Ellsworth Avenue is located in the Shadyside neighborhood of Pittsburgh, Pennsylvania. It is mostly a commercial street that has locally owned businesses, galleries, restaurants, and bars. It runs southwest-northeast, parallel to Walnut Street, another commercial street, and is bounded by Shady Avenue to the east and South Neville Street to the west. Ellsworth Avenue is one of Shadyside's three business districts, along with South Highland Avenue and Walnut Street.
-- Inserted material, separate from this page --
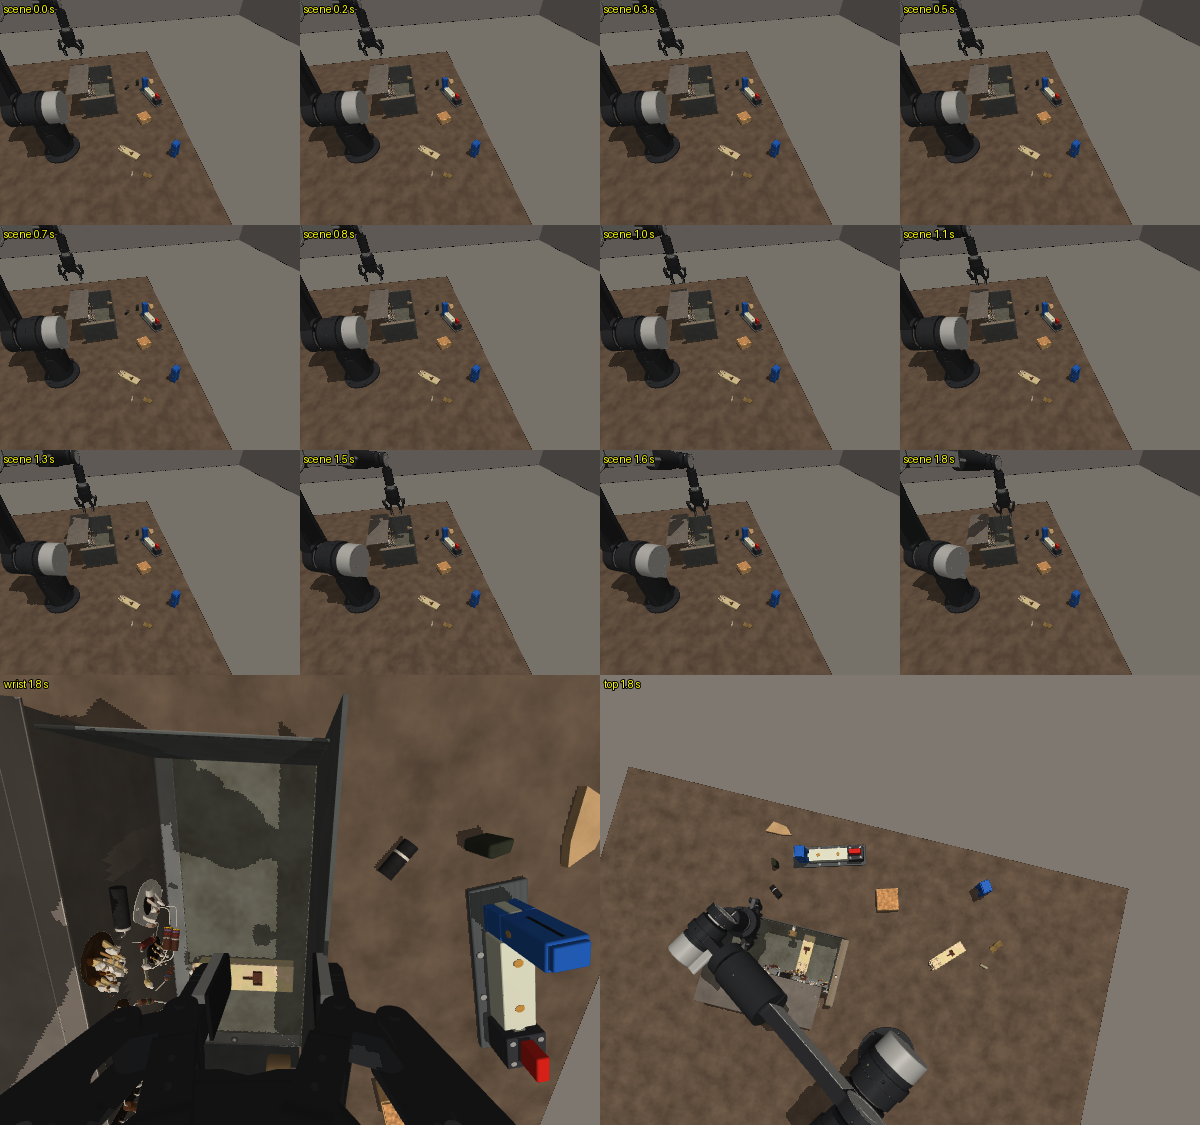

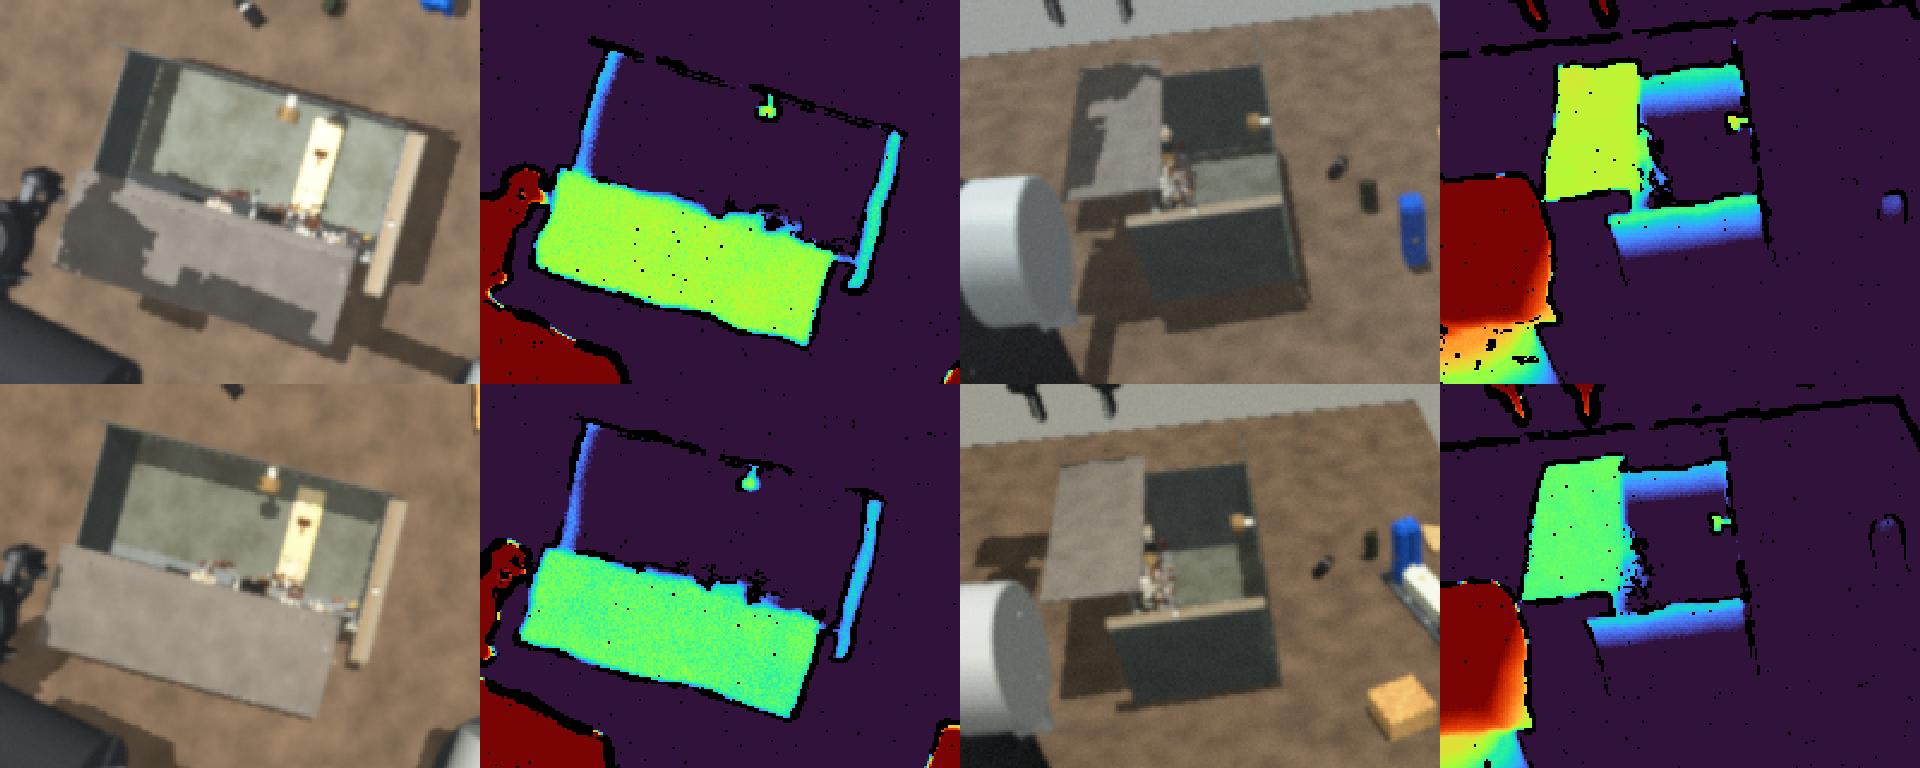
Several Pittsburgh Historic Landmarks line Ellsworth Avenue. At the corner of Neville and Ellsworth is the Church of the Ascension, an episcopalian church that was named a landmark in 1971. Colonial Place is a mansion designed by George S. Orth that became a landmark in 1898. Roslyn Place and Ellsworth Terrace are also landmarks located here.
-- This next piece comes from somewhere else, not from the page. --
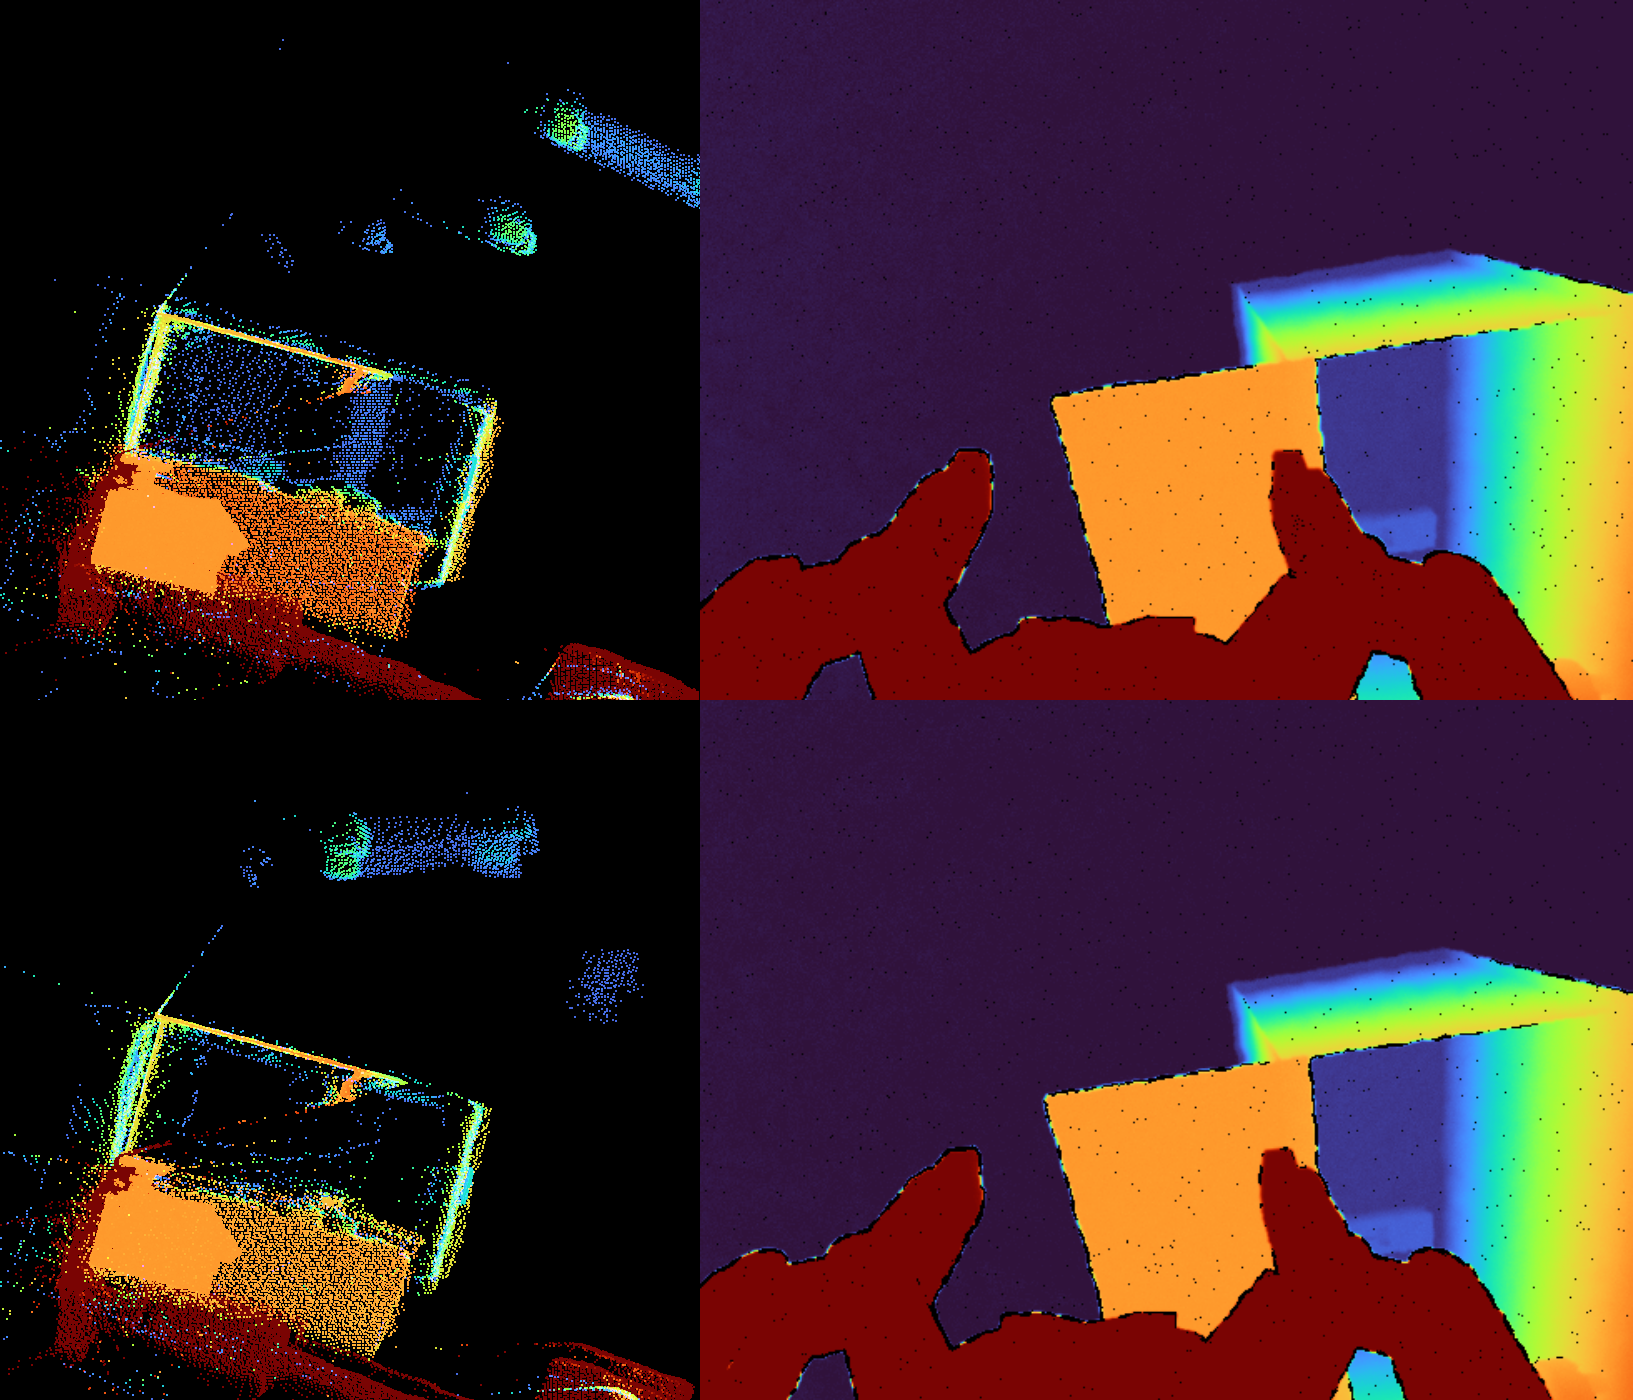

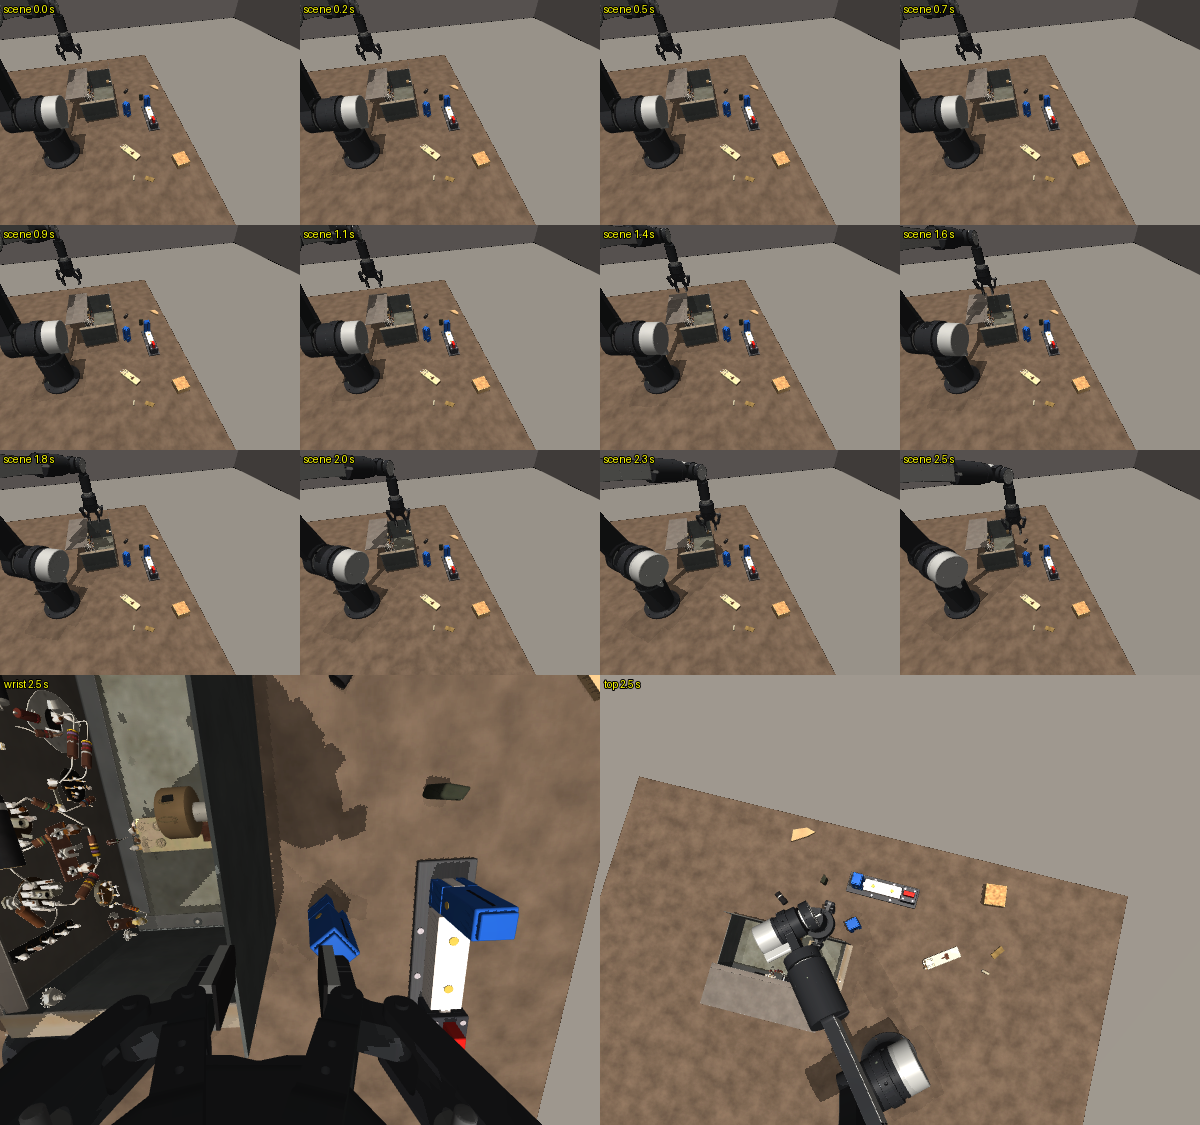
In the 1964, Margo Lovelace bought 58881/2 Ellsworth and started a marionette theatre called the Lovelace Theatre. A mural was painted on a west-facing wall of 5883 Ellsworth Ave to commemorate her contribution to the arts in the region.
Ellsworth Avenue's locally owned businesses include Eons and Hey Betty, two vintage and resale clothing stores, GalleriE CHIZ and Mendelson Gallery, two art galleries, the Steel City Fiber Collective, and beauty salons such as Salon 5844, Capristo salon, Dante Salon and Mikel's. Other businesses include Pitt’s Dogg’n It, a beer store, Petagogy, a local pet supply store, the East End Veterinary Medical Centre, Tokyo Japanese Food Store, and a laundromat called the Laundry Factory.
Ellsworth has a number of restaurants such as Bites and Brews, Fajita Grill, Open Bottle Bistro, and Umi and Soba, which are part of the Big Burrito Restaurant Group. Food chains located on Ellsworth include the first Crazy Mocha Coffee Company and the Bagel Factory.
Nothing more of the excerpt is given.